There were two commodities MUCH in demand by the “military industrial complex” during the cold war, titanium and platinum. Both, at the time, had one major source–the Soviet Union.
The Soviets *literally* sold us the raw materials that we were turning into weapons pointed at them.
Because they needed hard currency. And there was probably some corruption in there.
So much for the capitalist selling the communist the rope he’ll be hanged with.
It’s the same with these materials. It’s only been the last few years (IIRC) that China has developed a near-monopoly on some of them, and it’s likely that most of that is due to environmental regulations and government subsidy rather than true rarity, and we really only ran into supply chain problems when the governments around the world followed our lead and shut everything down (Well, China sorta lead the way with that, being the ones that really were hardest hit).
The materials needed for making computer chips (at least the “rare earth” elements of them) have changed over the years, as has the location of their manufacture. It doesn’t make a lot of sense to stockpile stuff in the US when the chip fabs are in Taiwan, Ireland, Israel etc.
The ironic thing about “rare earth” minerals is that they’re all over the place, just in low(ish) concentrations and more difficult to extract. You don’t find a big vein of Cerium, for example, even though it’s more common than Copper (Cerium: 60 ppm, Copper 50 ppm). Back when they were discovered we didn’t have a use for ’em, so they remained rare because they weren’t worth the trouble of extracting. Now that we’ve decided they’re crucial for all of our new gizmos we’ve discovered more efficient ways to refine them and thus commercially viable deposits are being found all over the place.

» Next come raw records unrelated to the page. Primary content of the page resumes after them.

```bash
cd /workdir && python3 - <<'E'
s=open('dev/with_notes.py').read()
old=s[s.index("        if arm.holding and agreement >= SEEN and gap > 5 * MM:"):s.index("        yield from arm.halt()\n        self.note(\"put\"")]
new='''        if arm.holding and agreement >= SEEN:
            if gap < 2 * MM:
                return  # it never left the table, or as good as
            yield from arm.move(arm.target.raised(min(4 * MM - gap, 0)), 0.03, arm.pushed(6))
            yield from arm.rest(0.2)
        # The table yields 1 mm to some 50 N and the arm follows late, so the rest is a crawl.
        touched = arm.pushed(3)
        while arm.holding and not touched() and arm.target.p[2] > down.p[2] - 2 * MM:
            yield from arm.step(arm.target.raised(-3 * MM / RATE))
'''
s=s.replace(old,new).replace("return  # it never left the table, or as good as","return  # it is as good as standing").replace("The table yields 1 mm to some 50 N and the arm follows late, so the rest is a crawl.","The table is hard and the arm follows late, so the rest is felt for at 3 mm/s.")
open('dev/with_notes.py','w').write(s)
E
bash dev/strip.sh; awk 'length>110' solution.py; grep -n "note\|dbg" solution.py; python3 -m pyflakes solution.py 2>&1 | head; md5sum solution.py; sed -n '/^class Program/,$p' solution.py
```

Team Jackass & Richard Nixon.
Nixon signed the EPA into existence. It was his greatest crime.
wasn’t gasoline seen as a useless byproduct of oil refining back before the automobile was developed?
The environmental restrictions are killing the West’s strength and prosperity. You have Democrats supporting excessive environmental regulation and you have Republicans standing by doing nothing to stop it or reverse it.
Given the overtly political uses of the Strategic Petroleum Reserves by previous presidents, I’m not sure it’s actually necessary for the original intended purpose. And I’ll say the same thing about this critical mineral stockpile. Instead, why don’t we ease up on the fucking environmental fuckery and drill baby drill along with mine baby mine. Biden’s use of the SPR was obviously political and he squandered billions of dollars to make Wall Street a little happier. Let’s not give the next democratic president the same option with rare earth minerals.